Chavatza Katerina, Mastrostamati Elisavet, Charalampidis Charalampos, Antonogiannaki Elvira-Markela, Grigoropoulos Ioannis, Karofylakis Emmanouil, Gkolemi Foteini, Koromvokis Georgios, Kalara Electra, Sambatakaki Eleni, Fanouriakis Antonis, Thomas Konstantinos
Rheumatology-Clinical Immunology Unit, 4th Department of Internal Medicine, Attikon University General Hospital, National and Kapodistrian University of Athens, Athens, Greece.
4th Department of Internal Medicine, Attikon University General Hospital, National and Kapodistrian University of Athens Medical School, Athens, Greece.
RMD Open. 2025 Jul 21;11(3):e005756. doi: 10.1136/rmdopen-2025-005756.
COVID-19 may persist or relapse in patients on B-cell depleting biologic therapies.

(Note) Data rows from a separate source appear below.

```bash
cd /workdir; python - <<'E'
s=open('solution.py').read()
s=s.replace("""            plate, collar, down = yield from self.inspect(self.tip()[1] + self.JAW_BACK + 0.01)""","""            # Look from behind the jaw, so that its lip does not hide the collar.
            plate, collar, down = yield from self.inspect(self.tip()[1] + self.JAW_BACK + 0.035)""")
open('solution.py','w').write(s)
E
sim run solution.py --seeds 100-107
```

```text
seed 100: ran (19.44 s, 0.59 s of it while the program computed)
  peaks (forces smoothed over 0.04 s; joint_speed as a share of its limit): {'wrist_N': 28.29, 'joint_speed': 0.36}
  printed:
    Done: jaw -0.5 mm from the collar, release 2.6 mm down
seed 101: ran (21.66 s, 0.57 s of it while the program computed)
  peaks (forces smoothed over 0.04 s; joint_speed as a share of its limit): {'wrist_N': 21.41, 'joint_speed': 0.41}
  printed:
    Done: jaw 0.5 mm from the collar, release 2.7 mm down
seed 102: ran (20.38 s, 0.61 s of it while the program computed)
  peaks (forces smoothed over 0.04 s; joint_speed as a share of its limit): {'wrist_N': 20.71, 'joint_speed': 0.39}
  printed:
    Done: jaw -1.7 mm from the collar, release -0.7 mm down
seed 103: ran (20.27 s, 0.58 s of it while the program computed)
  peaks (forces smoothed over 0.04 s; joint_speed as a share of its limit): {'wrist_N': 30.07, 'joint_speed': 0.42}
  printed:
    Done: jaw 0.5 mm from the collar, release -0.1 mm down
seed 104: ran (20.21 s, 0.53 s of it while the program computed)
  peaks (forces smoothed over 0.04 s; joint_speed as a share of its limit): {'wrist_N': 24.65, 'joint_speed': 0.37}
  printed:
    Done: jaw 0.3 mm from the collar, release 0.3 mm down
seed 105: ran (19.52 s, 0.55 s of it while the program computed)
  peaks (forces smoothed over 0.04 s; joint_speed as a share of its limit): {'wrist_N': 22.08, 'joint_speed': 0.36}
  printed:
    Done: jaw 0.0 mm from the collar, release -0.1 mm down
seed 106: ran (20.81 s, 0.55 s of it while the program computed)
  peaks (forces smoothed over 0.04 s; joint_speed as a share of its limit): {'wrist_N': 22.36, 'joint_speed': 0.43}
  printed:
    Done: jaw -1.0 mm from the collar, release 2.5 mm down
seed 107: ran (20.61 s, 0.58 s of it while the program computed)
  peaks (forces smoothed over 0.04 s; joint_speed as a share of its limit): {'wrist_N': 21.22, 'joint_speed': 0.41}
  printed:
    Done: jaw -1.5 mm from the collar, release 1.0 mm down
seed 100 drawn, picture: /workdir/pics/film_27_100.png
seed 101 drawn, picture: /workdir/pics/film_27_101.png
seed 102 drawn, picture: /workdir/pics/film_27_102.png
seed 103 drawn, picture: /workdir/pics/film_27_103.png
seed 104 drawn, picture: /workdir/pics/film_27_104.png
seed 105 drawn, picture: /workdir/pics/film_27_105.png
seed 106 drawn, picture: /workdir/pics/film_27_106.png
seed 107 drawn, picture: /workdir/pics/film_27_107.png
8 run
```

To examine the rate and outcome of persistent-relapsing COVID-19 (prCOVID-19) in patients with autoimmune rheumatic diseases (AIRD) treated with rituximab (RTX).
Single-centre, retrospective cohort study of patients diagnosed with prCOVID-19 (June 2021 to January 2025). prCOVID-19 was defined as persistence of symptoms and lung imaging findings for >30 days, along with persistently positive or PCR-based conversion in upper or lower respiratory tract samples.
26 out of 225 (11.6%) AIRD patients, previously diagnosed with COVID-19 during RTX treatment period, developed 27 prCOVID-19 events (females: 20 (76.9%), median age: 61 years, median disease duration: 5.5 years, ≥3 COVID-19 vaccine doses: 20 (76.9%)). No prCOVID-19 infection in a control sample of 661 patients treated with other biologic/targeted synthetic/conventional synthetic disease-modifying antirheumatic drugs was documented. Median cumulative RTX dose was 12 g, while in 17 (68%) prCOVID-19 events, IgG levels were below 700 mg/L. Median duration of prCOVID-19 infection was 65 (IQR 74) days and median duration of hospitalisation 10.5 (IQR 14) days. 11 patients (42.3%) had ≥2 hospitalisations, 3 patients needed mechanical ventilation and 4 deaths were recorded. 59 of 113 (52.2%) nasopharyngeal PCR samples (NPS) and 12/17 (70.6%) bronchoalveolar lavage (BAL) PCR samples were positive during prCOVID-19. Bronchoscopy established the diagnosis of prCOVID-19 in 33% of events.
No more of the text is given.